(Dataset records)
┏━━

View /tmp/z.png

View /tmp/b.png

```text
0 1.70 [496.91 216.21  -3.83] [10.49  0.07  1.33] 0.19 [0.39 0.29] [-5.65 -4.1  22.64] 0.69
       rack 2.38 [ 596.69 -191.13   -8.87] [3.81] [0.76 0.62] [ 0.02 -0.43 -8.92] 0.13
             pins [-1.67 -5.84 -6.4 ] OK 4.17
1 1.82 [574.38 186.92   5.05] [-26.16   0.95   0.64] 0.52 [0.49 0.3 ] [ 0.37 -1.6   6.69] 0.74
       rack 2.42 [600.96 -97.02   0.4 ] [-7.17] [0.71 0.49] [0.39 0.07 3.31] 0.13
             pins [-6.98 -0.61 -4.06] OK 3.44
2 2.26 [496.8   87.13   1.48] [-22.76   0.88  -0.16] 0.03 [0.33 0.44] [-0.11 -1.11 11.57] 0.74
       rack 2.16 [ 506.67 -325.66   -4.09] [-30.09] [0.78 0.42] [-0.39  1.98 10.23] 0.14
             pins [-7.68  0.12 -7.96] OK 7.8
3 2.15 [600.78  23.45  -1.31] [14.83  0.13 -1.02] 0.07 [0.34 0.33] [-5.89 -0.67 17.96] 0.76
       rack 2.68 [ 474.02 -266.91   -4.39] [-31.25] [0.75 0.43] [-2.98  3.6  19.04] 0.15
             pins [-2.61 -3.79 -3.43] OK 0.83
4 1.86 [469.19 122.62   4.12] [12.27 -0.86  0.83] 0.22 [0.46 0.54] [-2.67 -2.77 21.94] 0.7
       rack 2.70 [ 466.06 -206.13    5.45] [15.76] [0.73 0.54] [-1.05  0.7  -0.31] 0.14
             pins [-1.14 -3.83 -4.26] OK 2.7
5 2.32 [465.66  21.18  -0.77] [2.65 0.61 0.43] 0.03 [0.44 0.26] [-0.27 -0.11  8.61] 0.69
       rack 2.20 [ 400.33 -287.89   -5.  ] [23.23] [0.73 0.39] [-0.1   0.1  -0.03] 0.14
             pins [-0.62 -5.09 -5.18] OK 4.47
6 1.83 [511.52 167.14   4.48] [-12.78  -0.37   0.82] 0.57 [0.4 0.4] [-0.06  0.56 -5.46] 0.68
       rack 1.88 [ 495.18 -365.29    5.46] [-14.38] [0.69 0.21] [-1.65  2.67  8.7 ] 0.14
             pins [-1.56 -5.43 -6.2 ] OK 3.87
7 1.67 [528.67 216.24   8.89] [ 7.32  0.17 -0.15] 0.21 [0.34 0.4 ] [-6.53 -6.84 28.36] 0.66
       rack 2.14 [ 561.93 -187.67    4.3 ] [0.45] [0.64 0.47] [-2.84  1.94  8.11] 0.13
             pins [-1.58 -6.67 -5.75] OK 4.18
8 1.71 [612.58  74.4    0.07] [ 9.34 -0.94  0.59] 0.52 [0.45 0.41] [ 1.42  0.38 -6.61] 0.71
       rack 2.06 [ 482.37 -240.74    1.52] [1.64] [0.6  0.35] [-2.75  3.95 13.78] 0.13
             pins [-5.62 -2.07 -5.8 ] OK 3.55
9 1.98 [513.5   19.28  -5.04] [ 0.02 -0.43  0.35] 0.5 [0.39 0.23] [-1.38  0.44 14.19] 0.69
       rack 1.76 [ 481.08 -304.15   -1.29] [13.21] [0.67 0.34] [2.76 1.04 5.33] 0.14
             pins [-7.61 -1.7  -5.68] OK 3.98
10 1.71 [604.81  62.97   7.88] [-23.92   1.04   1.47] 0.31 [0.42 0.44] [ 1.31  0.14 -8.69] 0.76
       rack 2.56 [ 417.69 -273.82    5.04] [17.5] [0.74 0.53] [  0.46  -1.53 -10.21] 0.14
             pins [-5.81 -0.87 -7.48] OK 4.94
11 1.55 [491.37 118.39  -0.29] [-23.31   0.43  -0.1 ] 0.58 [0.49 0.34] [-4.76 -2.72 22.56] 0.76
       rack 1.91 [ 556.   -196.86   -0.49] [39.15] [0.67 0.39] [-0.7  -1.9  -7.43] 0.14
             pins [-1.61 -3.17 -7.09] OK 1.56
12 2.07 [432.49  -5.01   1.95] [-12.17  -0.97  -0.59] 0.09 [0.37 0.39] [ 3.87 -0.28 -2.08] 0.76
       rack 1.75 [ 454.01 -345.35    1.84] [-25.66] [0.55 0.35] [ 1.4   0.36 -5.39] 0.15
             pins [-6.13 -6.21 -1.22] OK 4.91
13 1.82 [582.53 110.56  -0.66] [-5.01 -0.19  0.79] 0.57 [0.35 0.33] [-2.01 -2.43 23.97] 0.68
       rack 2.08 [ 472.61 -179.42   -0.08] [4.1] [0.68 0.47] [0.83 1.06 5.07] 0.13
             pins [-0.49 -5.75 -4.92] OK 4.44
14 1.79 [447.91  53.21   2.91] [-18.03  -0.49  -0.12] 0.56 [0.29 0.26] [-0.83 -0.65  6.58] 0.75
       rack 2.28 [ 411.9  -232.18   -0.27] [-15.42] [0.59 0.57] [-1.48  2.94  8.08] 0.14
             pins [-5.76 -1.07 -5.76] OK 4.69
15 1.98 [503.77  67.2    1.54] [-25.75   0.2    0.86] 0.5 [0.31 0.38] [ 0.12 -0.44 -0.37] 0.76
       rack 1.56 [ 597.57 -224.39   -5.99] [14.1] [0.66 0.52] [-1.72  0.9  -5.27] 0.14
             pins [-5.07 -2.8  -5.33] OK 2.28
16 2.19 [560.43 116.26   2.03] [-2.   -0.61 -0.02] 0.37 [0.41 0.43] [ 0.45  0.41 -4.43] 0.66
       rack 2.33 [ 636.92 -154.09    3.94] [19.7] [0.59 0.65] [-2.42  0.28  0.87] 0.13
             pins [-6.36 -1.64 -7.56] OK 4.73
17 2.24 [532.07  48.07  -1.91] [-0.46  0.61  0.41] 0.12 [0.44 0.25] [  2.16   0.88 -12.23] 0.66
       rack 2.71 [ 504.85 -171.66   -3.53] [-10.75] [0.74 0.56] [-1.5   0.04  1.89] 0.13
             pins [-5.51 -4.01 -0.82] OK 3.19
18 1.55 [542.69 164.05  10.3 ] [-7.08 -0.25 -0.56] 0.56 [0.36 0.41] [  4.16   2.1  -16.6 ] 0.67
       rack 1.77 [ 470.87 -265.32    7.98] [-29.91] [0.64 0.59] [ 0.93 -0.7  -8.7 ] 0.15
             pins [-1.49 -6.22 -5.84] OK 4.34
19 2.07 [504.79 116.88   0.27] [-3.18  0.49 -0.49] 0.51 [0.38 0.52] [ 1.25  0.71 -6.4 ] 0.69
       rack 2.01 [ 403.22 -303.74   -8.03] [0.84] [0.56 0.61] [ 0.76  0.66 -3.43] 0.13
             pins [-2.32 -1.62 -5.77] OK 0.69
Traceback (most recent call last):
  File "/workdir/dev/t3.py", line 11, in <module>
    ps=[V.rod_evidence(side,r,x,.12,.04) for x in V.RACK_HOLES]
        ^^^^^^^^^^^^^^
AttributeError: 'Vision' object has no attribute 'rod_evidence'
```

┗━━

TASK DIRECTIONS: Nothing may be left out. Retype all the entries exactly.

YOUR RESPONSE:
View /tmp/z.png

View /tmp/b.png

```text
0 1.70 [496.91 216.21  -3.83] [10.49  0.07  1.33] 0.19 [0.39 0.29] [-5.65 -4.1  22.64] 0.69
       rack 2.38 [ 596.69 -191.13   -8.87] [3.81] [0.76 0.62] [ 0.02 -0.43 -8.92] 0.13
             pins [-1.67 -5.84 -6.4 ] OK 4.17
1 1.82 [574.38 186.92   5.05] [-26.16   0.95   0.64] 0.52 [0.49 0.3 ] [ 0.37 -1.6   6.69] 0.74
       rack 2.42 [600.96 -97.02   0.4 ] [-7.17] [0.71 0.49] [0.39 0.07 3.31] 0.13
             pins [-6.98 -0.61 -4.06] OK 3.44
2 2.26 [496.8   87.13   1.48] [-22.76   0.88  -0.16] 0.03 [0.33 0.44] [-0.11 -1.11 11.57] 0.74
       rack 2.16 [ 506.67 -325.66   -4.09] [-30.09] [0.78 0.42] [-0.39  1.98 10.23] 0.14
             pins [-7.68  0.12 -7.96] OK 7.8
3 2.15 [600.78  23.45  -1.31] [14.83  0.13 -1.02] 0.07 [0.34 0.33] [-5.89 -0.67 17.96] 0.76
       rack 2.68 [ 474.02 -266.91   -4.39] [-31.25] [0.75 0.43] [-2.98  3.6  19.04] 0.15
             pins [-2.61 -3.79 -3.43] OK 0.83
4 1.86 [469.19 122.62   4.12] [12.27 -0.86  0.83] 0.22 [0.46 0.54] [-2.67 -2.77 21.94] 0.7
       rack 2.70 [ 466.06 -206.13    5.45] [15.76] [0.73 0.54] [-1.05  0.7  -0.31] 0.14
             pins [-1.14 -3.83 -4.26] OK 2.7
5 2.32 [465.66  21.18  -0.77] [2.65 0.61 0.43] 0.03 [0.44 0.26] [-0.27 -0.11  8.61] 0.69
       rack 2.20 [ 400.33 -287.89   -5.  ] [23.23] [0.73 0.39] [-0.1   0.1  -0.03] 0.14
             pins [-0.62 -5.09 -5.18] OK 4.47
6 1.83 [511.52 167.14   4.48] [-12.78  -0.37   0.82] 0.57 [0.4 0.4] [-0.06  0.56 -5.46] 0.68
       rack 1.88 [ 495.18 -365.29    5.46] [-14.38] [0.69 0.21] [-1.65  2.67  8.7 ] 0.14
             pins [-1.56 -5.43 -6.2 ] OK 3.87
7 1.67 [528.67 216.24   8.89] [ 7.32  0.17 -0.15] 0.21 [0.34 0.4 ] [-6.53 -6.84 28.36] 0.66
       rack 2.14 [ 561.93 -187.67    4.3 ] [0.45] [0.64 0.47] [-2.84  1.94  8.11] 0.13
             pins [-1.58 -6.67 -5.75] OK 4.18
8 1.71 [612.58  74.4    0.07] [ 9.34 -0.94  0.59] 0.52 [0.45 0.41] [ 1.42  0.38 -6.61] 0.71
       rack 2.06 [ 482.37 -240.74    1.52] [1.64] [0.6  0.35] [-2.75  3.95 13.78] 0.13
             pins [-5.62 -2.07 -5.8 ] OK 3.55
9 1.98 [513.5   19.28  -5.04] [ 0.02 -0.43  0.35] 0.5 [0.39 0.23] [-1.38  0.44 14.19] 0.69
       rack 1.76 [ 481.08 -304.15   -1.29] [13.21] [0.67 0.34] [2.76 1.04 5.33] 0.14
             pins [-7.61 -1.7  -5.68] OK 3.98
10 1.71 [604.81  62.97   7.88] [-23.92   1.04   1.47] 0.31 [0.42 0.44] [ 1.31  0.14 -8.69] 0.76
       rack 2.56 [ 417.69 -273.82    5.04] [17.5] [0.74 0.53] [  0.46  -1.53 -10.21] 0.14
             pins [-5.81 -0.87 -7.48] OK 4.94
11 1.55 [491.37 118.39  -0.29] [-23.31   0.43  -0.1 ] 0.58 [0.49 0.34] [-4.76 -2.72 22.56] 0.76
       rack 1.91 [ 556.   -196.86   -0.49] [39.15] [0.67 0.39] [-0.7  -1.9  -7.43] 0.14
             pins [-1.61 -3.17 -7.09] OK 1.56
12 2.07 [432.49  -5.01   1.95] [-12.17  -0.97  -0.59] 0.09 [0.37 0.39] [ 3.87 -0.28 -2.08] 0.76
       rack 1.75 [ 454.01 -345.35    1.84] [-25.66] [0.55 0.35] [ 1.4   0.36 -5.39] 0.15
             pins [-6.13 -6.21 -1.22] OK 4.91
13 1.82 [582.53 110.56  -0.66] [-5.01 -0.19  0.79] 0.57 [0.35 0.33] [-2.01 -2.43 23.97] 0.68
       rack 2.08 [ 472.61 -179.42   -0.08] [4.1] [0.68 0.47] [0.83 1.06 5.07] 0.13
             pins [-0.49 -5.75 -4.92] OK 4.44
14 1.79 [447.91  53.21   2.91] [-18.03  -0.49  -0.12] 0.56 [0.29 0.26] [-0.83 -0.65  6.58] 0.75
       rack 2.28 [ 411.9  -232.18   -0.27] [-15.42] [0.59 0.57] [-1.48  2.94  8.08] 0.14
             pins [-5.76 -1.07 -5.76] OK 4.69
15 1.98 [503.77  67.2    1.54] [-25.75   0.2    0.86] 0.5 [0.31 0.38] [ 0.12 -0.44 -0.37] 0.76
       rack 1.56 [ 597.57 -224.39   -5.99] [14.1] [0.66 0.52] [-1.72  0.9  -5.27] 0.14
             pins [-5.07 -2.8  -5.33] OK 2.28
16 2.19 [560.43 116.26   2.03] [-2.   -0.61 -0.02] 0.37 [0.41 0.43] [ 0.45  0.41 -4.43] 0.66
       rack 2.33 [ 636.92 -154.09    3.94] [19.7] [0.59 0.65] [-2.42  0.28  0.87] 0.13
             pins [-6.36 -1.64 -7.56] OK 4.73
17 2.24 [532.07  48.07  -1.91] [-0.46  0.61  0.41] 0.12 [0.44 0.25] [  2.16   0.88 -12.23] 0.66
       rack 2.71 [ 504.85 -171.66   -3.53] [-10.75] [0.74 0.56] [-1.5   0.04  1.89] 0.13
             pins [-5.51 -4.01 -0.82] OK 3.19
18 1.55 [542.69 164.05  10.3 ] [-7.08 -0.25 -0.56] 0.56 [0.36 0.41] [  4.16   2.1  -16.6 ] 0.67
       rack 1.77 [ 470.87 -265.32    7.98] [-29.91] [0.64 0.59] [ 0.93 -0.7  -8.7 ] 0.15
             pins [-1.49 -6.22 -5.84] OK 4.34
19 2.07 [504.79 116.88   0.27] [-3.18  0.49 -0.49] 0.51 [0.38 0.52] [ 1.25  0.71 -6.4 ] 0.69
       rack 2.01 [ 403.22 -303.74   -8.03] [0.84] [0.56 0.61] [ 0.76  0.66 -3.43] 0.13
             pins [-2.32 -1.62 -5.77] OK 0.69
Traceback (most recent call last):
  File "/workdir/dev/t3.py", line 11, in <module>
    ps=[V.rod_evidence(side,r,x,.12,.04) for x in V.RACK_HOLES]
        ^^^^^^^^^^^^^^
AttributeError: 'Vision' object has no attribute 'rod_evidence'
```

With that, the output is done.